Yes, in the parts of the world that are still not industrialized, such as Sub-Saharan Africa.

It's also easy to forget that during 19th century, 90%+ of the population suffered from hunger and malnutrition. Right now that's around 10%, but it's less than 2.5% in the highly industrialized countries.

IMO, the parts of the world still suffering from hunger could use more "corporate greed" and industrial exploitation.


They are dying of hunger because of corporate greed. Africa has many of the world’s most resource-rich areas, but they don’t realize the profits: Western corporations that extract the resources using local slave labor do.


So what's been stopping African companies/government from exploiting their own natural resources for all of these years?

"Corporate greed" is a fun slogan, but means nothing in reality. In the few areas where the government is exploiting its own natural resources (instead of outsiders), the working and living conditions are not inherently better. If it worked that way, all of the middle east and large areas of Africa wouldn't be so destitute.

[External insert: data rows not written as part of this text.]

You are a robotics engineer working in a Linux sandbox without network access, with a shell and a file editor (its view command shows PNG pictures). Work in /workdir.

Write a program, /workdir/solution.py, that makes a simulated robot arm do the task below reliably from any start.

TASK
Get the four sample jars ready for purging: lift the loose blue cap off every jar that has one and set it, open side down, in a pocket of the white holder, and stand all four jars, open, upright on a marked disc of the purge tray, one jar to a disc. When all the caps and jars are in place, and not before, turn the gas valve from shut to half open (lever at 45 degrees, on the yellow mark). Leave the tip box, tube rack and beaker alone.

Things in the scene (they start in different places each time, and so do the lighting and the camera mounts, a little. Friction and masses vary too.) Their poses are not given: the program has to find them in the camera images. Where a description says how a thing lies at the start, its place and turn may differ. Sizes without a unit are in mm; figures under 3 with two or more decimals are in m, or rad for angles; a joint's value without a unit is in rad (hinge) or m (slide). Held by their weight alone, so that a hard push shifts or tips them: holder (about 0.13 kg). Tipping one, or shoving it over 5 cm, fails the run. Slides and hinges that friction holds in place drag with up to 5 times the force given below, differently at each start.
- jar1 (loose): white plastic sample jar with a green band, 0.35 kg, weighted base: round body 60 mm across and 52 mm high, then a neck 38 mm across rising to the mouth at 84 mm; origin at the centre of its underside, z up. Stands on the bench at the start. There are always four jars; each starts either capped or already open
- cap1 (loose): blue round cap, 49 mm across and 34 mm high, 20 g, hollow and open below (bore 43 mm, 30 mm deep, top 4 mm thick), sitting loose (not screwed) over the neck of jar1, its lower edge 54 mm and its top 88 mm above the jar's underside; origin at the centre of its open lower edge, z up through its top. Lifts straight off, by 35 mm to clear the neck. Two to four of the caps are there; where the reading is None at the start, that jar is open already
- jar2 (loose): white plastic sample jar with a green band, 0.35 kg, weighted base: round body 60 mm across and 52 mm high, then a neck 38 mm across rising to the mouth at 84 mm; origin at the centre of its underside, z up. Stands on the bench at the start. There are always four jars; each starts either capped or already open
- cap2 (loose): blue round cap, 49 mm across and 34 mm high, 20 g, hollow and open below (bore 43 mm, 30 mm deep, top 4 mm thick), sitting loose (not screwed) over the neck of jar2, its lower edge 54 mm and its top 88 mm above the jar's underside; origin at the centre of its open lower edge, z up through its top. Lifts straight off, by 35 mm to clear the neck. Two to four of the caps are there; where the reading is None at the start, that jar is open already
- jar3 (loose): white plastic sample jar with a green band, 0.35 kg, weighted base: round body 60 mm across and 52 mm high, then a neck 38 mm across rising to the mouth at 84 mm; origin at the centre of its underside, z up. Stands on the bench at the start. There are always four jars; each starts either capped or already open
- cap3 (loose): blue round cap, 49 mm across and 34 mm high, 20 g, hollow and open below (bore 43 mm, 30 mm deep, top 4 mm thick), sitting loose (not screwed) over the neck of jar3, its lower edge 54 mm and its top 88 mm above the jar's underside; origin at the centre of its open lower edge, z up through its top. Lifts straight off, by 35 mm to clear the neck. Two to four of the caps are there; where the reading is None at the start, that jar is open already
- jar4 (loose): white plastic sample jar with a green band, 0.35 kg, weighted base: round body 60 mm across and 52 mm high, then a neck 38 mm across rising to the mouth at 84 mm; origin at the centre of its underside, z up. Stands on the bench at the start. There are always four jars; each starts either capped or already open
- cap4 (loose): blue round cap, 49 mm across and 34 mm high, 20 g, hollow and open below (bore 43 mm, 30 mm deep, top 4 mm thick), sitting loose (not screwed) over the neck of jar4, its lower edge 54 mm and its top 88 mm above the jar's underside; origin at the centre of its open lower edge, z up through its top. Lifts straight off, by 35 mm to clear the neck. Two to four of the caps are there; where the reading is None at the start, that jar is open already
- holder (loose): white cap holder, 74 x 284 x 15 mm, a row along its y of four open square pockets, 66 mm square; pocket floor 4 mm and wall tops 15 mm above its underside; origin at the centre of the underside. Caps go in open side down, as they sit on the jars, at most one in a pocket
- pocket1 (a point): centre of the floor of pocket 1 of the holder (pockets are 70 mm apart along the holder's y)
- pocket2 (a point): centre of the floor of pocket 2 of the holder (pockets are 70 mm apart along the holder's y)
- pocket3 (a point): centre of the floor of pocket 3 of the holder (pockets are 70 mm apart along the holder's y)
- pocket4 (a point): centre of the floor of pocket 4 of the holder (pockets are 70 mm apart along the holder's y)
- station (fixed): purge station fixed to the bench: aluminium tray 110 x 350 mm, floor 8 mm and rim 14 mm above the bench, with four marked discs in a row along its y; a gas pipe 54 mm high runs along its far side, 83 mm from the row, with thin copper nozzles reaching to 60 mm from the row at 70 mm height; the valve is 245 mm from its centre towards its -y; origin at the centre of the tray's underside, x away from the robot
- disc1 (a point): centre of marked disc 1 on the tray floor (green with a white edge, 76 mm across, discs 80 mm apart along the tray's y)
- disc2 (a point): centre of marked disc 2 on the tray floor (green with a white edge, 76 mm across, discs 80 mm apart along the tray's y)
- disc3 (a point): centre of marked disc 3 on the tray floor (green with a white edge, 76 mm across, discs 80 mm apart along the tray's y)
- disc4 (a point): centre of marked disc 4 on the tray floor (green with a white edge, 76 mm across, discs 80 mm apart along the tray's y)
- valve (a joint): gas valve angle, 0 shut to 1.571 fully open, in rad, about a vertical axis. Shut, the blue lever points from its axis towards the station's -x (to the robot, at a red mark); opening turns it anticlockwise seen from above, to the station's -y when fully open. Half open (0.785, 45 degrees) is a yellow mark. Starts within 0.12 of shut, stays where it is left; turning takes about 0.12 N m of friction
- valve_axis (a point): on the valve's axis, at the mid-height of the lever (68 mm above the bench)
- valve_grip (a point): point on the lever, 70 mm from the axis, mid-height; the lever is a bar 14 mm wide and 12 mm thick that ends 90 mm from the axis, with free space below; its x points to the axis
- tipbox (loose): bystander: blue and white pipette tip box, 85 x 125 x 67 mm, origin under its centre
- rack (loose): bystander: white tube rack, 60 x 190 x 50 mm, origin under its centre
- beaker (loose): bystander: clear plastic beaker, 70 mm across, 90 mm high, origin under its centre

Colonial and post-colonial intervention.

Control of the resources or territory wasn’t magically delivered to the people with equity. The colonial infrastructure of control was turned over to local friendly interests and their successors. (Through revolutions, coups, etc)


So what's stopping these countries today?


You're trying to move goalposts (unsuccessfully) if you pretend that "today" is meaningful in geopolitics. If a country was a colony => invaded after independence + has a currency tied to and manipulated by the former power's currency + has internal powerbases built off the colonial satrap structure and corporate equivalents in oil etc ... it's the height of naivete to think it will "shake it off" a mere 20-30 years later, because some version of democracy was installed.

These are as a category unstable political situations and it is vanishingly few who manage to develop their way out of it. More common is descent into further chaos, with major powers standing by to ensure that it does not disrupt resource extraction.


| post-colonial intervention


I'll ask again. What is stopping these countries today?

Handwavy, vague "post-colonial" whatever isn't a reason, it's an excuse.


The people who control the resources control the armed forces or paramilitary forces.

Plus, if there’s a popular revolt, they are usually motivated by religious, ethnic or ideological factors. Status quo is the interest of the big powers. That tends to bring direct or advisory intervention by western military forces.

I’d suggest spending a few minutes googling, you’ll learn alot.


And as has been demonstrated, popular revolts tend to leave a power vacuum that gets filled by just another abusive regime.


The CIA prefers puppet states over independent states.


That’s worldwide and vastly represented by countries that missed out on the industrial revolution or have corrupt and/or authoritarian governments, no?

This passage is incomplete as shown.